“Why would you ever think Jett would hurt you?” she asks.
“I didn’t think Shane ever would,” I mutter, because I can’t give her one solid reason Jett has given me to think that. I’m operating solely on past hurts.
Jenna makes a sound deep in her throat that had it come out her mouth, might have been the word “bullshit”. Instead, she says, “Shane and Jett are nothing alike and you know that. Shane has a drug problem, and not that it’s an excuse, that is also an illness that prevents him from being responsible and holding commitments. That is nothing like Jett.”
My sweet, strong sister is speaking the truth, and it’s something I’ve told myself over and over again the last two days as I’ve been fighting feelings of fear and a sense of impending doom. Shane triggered all of this, I know. Just as I know it’s something I have to reason my way through.
As if he knew he might be the subject of discussion, my phone starts ringing and I see Jett’s name pop up on my screen. He’s probably at the arena in Los Angeles, well into pre-game prep, but his call doesn’t surprise me. He has always managed to reach out just for a quick hello at some point before a game starts. He does it to give me the opportunity to wish him luck, knowing I’ll never be the one to call him because I don’t want to disturb him. I told him that before, and since then, he calls me so I know he’s got the time for a quick chat.
“Hey, you,” I say as I answer the phone, making my tone light and flirty. I don’t want him to hear anything in my voice that will clue him in to me and Jenna having a serious conversation about my doubts and fears.
“Just calling to check in real quick,” he says, which is code for I have time for you, Emory. I want you to know that I’m thinking of you just before I step out onto the ice. Damn him for that snagging of my heart as well. “What did you do today?”
I give him the quick rundown, ending with, “And now I’m eating pizza and drinking beer with Jenna. We’re settled in to watch the game.”
“And Miss Felicity?” he inquires.
Which is code for, How is she doing in the bright light of the day after her father bailed on her?
“She’s more than fine,” I say softly. “She had the best time with you last night and she’s having a sleepover at a friend’s house tonight.”
Jett is silent for a moment as he processes this, but he doesn’t say what we’re both thinking.
Last night still had some type of negative effect on Felicity, we just don’t yet know the damage Shane inflicted.
“Heard anything from the douchebag?” Jett grumbles in a low voice.
“Not a word.”
Another long pause, before he asks, and the tenderness in his voice almost makes me cry, “And you… how are you really doing?”
I blink my eyes hard, perfectly aware that Jenna is listening, and while I normally don’t hold anything back from my sister, it’s Jett who has captured my attention right now.
“I’m overwhelmed,” I answer truthfully, but I keep my voice strong so he doesn’t worry.
“It’s more than that,” he says, which means he knows I’m not being one hundred percent truthful.
“It’s nothing,” I assure him. I don’t want his head to be on anything but the game before him.
“It’s something and I’m not hanging up until you spill it,” he replies, and despite the fact my heart is hammering and my insides are jumbled up, I smile.
Sighing, I tell him the full truth. “I feel fragile, and that’s hard for me to admit.”
“Because you’re one of the strongest women I’ve ever known,” he says, a reminder to me to not forget that.
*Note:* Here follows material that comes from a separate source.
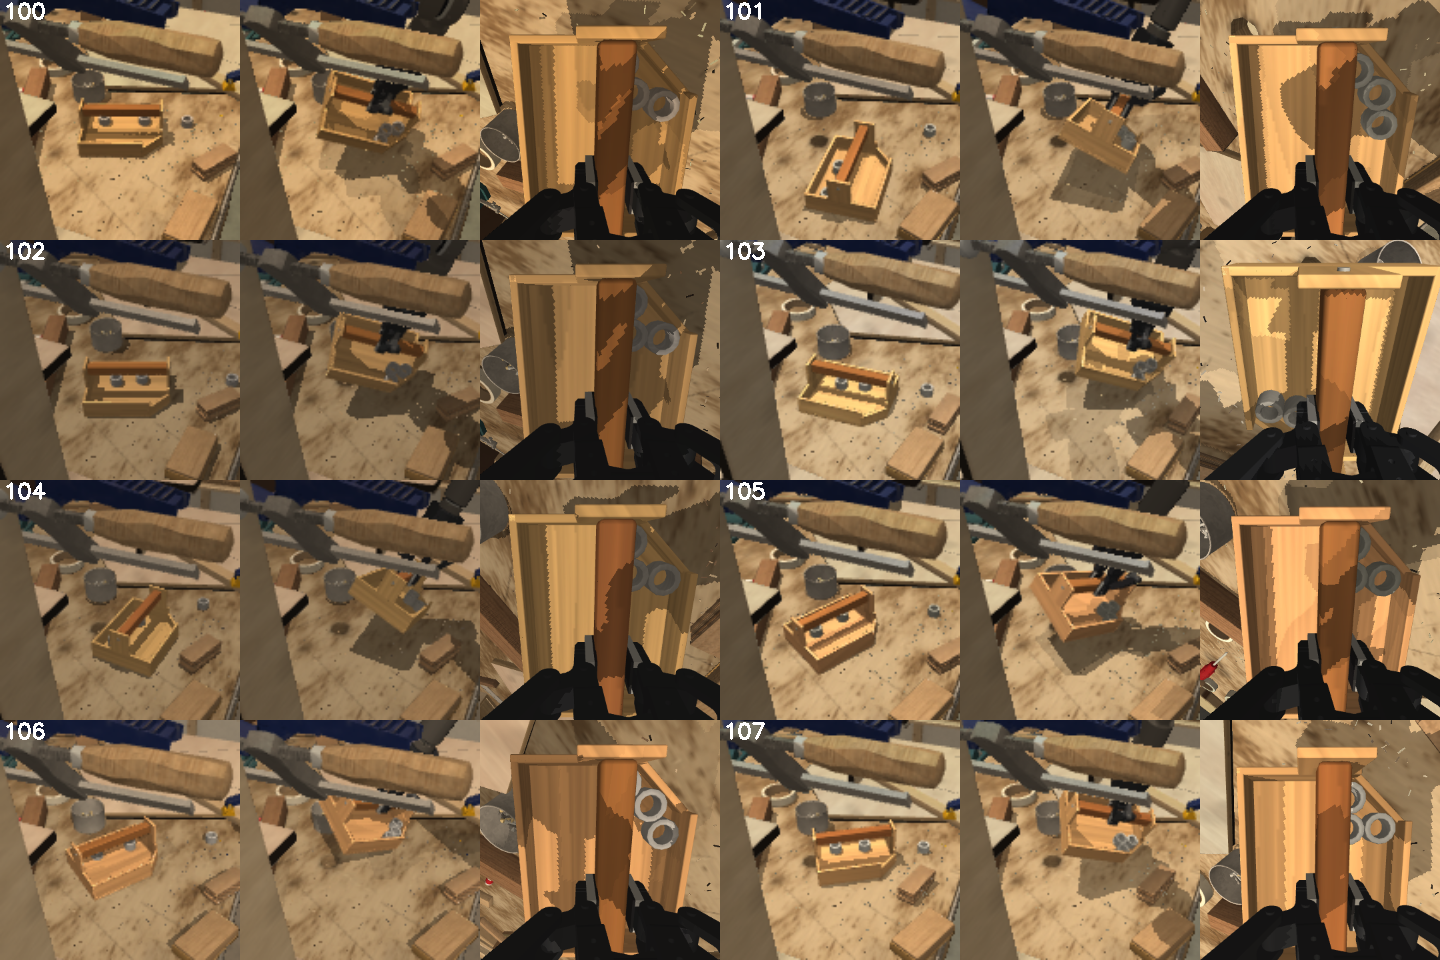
“I appreciate that.” I am really, really grateful Jett is the type to keep me grounded. “But I feel like paper that’s being pulled and twisted, ready to tear at any minute.”
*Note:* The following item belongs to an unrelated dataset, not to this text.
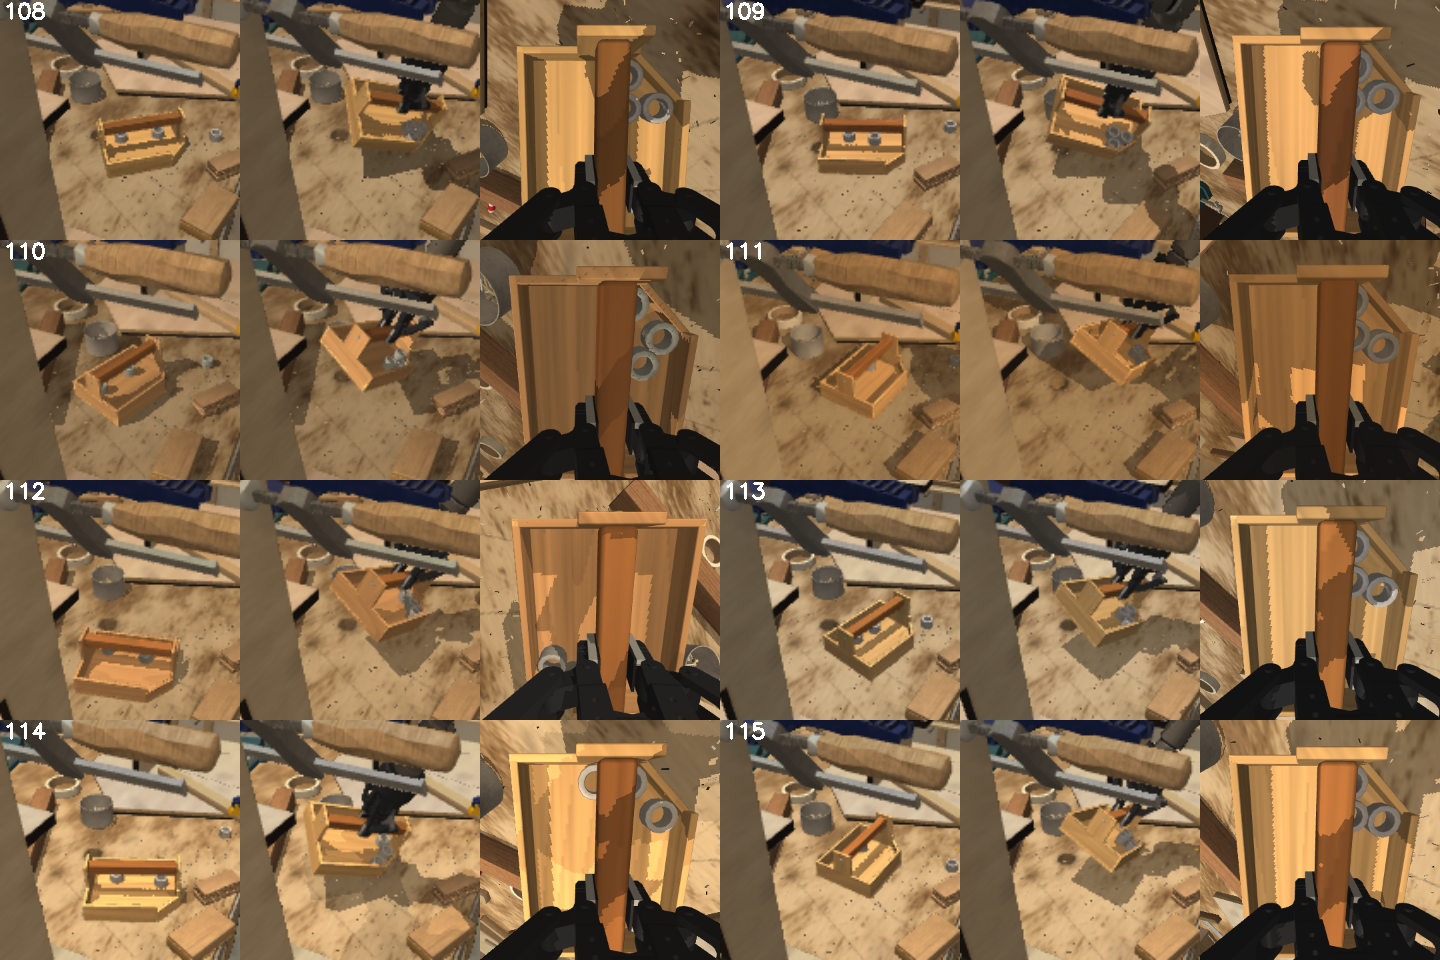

He doesn’t tell me that’s ludicrous. He doesn’t reiterate that I’m a woman with a spine of steel. He doesn’t even try to get me to minimize my feelings in any way.
Instead he says, “Then let me be that layer of cardboard behind you.”
I’m struck by a wave of giddy joy over his bold proclamation of commitment, and hilarity over his analogy, that I can’t help but laugh. “I’m sorry. I just had this image of one of those life-size cardboard cutouts people have of their favorite celebrity.”
“They actually sell those of me,” Jett says, joining me in the humor. “I’ll buy one for you.”
“Okay,” I reply, my laughter fizzling.
“I have to go,” he says brusquely.
“Play great tonight. I bet you’ll hear me cheering all the way in L.A.”